Stances pieuses

 

 

              Pleurez, ô mes yeux misérables.

                     Tant d’étranges malheurs

              Dont, hélas ! vous êtes coupables

Et m’aidez à souffrir mes cruelles douleurs.

 

              Pleurez et repleurez sans cesse

                     Tous mes actes passés

              Cependant que le Ciel vous laisse

Dedans ce val de pleurs, pour les rendre effacés.

 

              Pleurez tant de vaines délices

                     Et tant de faux plaisirs,

              Mais plutôt tant de vrais supplices

Dont vos regards trompeurs ont nourri mes désirs...

 

              Quand le Ciel bornera le nombre

                     Des siècles à venir.

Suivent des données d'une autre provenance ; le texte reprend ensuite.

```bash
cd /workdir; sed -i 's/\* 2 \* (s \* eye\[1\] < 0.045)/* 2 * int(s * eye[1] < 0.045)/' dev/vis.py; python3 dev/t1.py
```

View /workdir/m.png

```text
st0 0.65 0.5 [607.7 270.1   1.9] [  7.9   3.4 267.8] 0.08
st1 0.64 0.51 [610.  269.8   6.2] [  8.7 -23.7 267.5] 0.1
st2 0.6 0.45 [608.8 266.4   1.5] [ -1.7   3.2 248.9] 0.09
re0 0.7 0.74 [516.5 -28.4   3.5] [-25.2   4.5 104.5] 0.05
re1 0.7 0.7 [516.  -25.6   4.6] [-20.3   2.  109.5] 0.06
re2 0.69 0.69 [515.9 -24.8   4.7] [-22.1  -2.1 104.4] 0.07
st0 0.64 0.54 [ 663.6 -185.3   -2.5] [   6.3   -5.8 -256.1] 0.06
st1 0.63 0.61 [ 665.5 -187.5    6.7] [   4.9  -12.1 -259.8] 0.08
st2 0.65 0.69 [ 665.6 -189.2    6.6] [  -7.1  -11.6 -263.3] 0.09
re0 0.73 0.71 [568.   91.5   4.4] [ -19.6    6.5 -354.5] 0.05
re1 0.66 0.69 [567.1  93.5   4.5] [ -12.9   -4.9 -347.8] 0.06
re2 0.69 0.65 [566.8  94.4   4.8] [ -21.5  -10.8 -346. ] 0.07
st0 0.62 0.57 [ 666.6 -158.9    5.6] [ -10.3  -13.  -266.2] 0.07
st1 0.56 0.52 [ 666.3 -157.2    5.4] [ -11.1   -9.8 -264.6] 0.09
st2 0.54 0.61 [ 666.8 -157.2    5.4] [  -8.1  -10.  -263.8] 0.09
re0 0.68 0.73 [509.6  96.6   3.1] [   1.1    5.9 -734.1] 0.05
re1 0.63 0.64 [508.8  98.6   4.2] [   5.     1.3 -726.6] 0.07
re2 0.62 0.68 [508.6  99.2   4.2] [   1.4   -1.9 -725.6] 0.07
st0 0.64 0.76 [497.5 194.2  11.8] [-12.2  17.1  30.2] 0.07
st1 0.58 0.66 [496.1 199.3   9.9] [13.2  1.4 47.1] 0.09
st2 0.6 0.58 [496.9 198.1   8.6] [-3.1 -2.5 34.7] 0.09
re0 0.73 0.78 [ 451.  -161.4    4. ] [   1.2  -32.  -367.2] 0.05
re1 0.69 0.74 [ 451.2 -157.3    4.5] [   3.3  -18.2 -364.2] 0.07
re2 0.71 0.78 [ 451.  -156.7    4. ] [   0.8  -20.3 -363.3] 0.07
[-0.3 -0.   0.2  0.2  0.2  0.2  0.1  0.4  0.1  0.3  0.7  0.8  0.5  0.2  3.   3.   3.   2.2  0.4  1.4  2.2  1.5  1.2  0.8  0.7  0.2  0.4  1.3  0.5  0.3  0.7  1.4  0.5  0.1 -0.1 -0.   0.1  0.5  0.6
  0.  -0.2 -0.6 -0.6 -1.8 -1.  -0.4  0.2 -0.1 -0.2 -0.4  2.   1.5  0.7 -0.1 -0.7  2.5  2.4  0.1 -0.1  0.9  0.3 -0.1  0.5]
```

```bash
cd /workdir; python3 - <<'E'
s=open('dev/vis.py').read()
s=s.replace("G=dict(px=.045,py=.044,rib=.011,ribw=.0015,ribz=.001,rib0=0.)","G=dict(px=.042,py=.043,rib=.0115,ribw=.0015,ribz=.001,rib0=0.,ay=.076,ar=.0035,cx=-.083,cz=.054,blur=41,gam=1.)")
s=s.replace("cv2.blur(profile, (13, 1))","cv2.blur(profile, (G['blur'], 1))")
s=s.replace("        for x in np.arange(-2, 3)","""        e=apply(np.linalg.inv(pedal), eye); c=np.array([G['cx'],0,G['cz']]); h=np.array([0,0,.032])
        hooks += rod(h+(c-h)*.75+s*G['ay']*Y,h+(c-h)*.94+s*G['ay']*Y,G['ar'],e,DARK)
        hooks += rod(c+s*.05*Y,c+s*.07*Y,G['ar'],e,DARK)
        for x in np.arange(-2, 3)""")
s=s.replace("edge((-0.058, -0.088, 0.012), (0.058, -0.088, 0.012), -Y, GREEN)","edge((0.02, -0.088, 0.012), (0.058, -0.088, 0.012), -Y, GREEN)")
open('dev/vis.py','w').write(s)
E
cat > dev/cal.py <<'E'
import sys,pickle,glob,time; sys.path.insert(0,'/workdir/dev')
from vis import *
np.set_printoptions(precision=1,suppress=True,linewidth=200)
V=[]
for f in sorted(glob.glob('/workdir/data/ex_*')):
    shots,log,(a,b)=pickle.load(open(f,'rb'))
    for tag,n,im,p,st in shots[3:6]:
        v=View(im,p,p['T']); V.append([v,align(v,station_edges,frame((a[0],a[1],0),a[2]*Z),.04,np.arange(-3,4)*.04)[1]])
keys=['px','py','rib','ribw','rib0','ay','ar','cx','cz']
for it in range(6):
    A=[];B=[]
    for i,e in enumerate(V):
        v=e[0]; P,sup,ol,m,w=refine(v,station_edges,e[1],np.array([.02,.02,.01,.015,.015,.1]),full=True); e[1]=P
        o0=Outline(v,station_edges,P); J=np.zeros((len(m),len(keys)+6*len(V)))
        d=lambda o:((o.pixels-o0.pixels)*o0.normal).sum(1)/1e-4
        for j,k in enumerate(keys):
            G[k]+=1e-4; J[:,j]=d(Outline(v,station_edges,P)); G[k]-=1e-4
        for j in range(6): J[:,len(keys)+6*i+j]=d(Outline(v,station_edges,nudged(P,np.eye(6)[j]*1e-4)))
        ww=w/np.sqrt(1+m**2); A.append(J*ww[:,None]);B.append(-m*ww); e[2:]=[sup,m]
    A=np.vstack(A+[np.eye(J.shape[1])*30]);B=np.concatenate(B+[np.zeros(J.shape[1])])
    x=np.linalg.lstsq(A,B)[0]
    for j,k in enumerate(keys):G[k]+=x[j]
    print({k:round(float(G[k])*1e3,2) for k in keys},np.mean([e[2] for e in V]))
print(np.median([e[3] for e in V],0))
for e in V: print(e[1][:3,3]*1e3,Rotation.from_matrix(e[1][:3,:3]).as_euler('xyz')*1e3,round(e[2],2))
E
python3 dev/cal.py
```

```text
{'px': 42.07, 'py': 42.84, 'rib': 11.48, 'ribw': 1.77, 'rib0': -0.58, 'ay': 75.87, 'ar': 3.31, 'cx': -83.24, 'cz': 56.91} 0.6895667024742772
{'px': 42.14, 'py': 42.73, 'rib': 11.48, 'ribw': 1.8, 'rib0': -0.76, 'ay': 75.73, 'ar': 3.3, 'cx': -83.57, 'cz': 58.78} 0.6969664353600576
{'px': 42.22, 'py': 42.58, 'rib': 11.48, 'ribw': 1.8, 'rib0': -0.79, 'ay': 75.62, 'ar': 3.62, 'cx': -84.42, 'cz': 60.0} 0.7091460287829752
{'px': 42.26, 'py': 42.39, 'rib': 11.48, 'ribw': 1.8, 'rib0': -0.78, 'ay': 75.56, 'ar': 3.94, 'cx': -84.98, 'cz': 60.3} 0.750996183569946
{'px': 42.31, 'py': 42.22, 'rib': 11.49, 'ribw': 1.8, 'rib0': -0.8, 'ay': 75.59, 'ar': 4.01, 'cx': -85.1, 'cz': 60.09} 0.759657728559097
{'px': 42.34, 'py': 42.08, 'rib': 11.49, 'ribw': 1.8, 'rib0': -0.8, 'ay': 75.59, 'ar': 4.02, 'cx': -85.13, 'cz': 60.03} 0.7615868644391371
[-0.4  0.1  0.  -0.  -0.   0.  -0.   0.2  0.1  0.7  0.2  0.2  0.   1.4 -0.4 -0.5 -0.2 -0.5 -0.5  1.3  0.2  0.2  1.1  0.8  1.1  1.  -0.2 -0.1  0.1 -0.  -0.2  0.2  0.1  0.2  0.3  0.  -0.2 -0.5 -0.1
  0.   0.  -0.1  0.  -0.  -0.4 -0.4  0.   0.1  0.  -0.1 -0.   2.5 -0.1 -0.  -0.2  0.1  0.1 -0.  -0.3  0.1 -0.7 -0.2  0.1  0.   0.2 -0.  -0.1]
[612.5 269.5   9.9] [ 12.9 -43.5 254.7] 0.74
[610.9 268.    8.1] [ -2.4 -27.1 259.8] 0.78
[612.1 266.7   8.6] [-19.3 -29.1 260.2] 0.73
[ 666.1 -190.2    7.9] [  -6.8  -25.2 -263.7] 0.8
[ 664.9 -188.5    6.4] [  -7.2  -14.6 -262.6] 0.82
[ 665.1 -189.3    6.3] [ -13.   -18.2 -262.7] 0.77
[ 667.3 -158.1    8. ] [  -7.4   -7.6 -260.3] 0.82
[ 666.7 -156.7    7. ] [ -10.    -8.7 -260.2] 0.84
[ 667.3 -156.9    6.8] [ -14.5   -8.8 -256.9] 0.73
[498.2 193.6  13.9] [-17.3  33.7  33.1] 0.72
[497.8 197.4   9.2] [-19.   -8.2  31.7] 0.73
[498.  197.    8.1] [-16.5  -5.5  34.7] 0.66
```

              Se passant ainsi comme une ombre,

Ou comme un vent léger qui va sans revenir,

 

              Quand l’Astre, qui les saisons change,

                     Éteindra son flambeau,

              Et que la trompette de l’Ange

Réveillera les morts endormis au tombeau,

 

              Ceux qui dans ces lieux misérables

                     Auront semé des pleurs,

              Iront aux séjours désirables

Cueillir de leur tristesse et les fruits et les fleurs.

 

              Leurs peines seront couronnées

                     D’un plaisir non pareil,

              Et loin des âmes condamnées,

Ils verront en repos la clarté du Soleil...

 

              Dieu convertira leurs ténèbres

                     En jours luisants et beaux

              Et leurs cris et regrets funèbres

En Hymnes de triomphe et Cantiques nouveaux.

 

              Mais ceux dont les yeux sont stériles

                     Durant ce triste cours

              Verront leurs larmes inutiles,

Quand le jour du Seigneur clora les derniers jours.

 

              De leur chef versant des fontaines

                     Le flux démesuré

              N’éteindra le feu de leurs veines,

Et leurs yeux pleureront de n’avoir pas pleuré.

 

              Les larmes à temps répandues

                     Sauvent les criminels

              Et pour les peines attendues

Leur donnent des loyers et des prix éternels.

 

              Ce sont des offrandes secrètes

                     Dont Dieu se tient content,

              Ce sont des prières muettes,

Qui taisent leur demande, et la vont méritant.

 

              Pleurez donc sans fin mon offense,

                     Pour apaiser les Cieux

              Par une vive pénitence

Dont j’ai au cœur la source, et les ruisseaux aux yeux.

 

 

 

Jacques DU PERRON.

 

Recueilli dans Les poètes religieux,

anthologie du XVIIIe siècle à nos jours, 1912.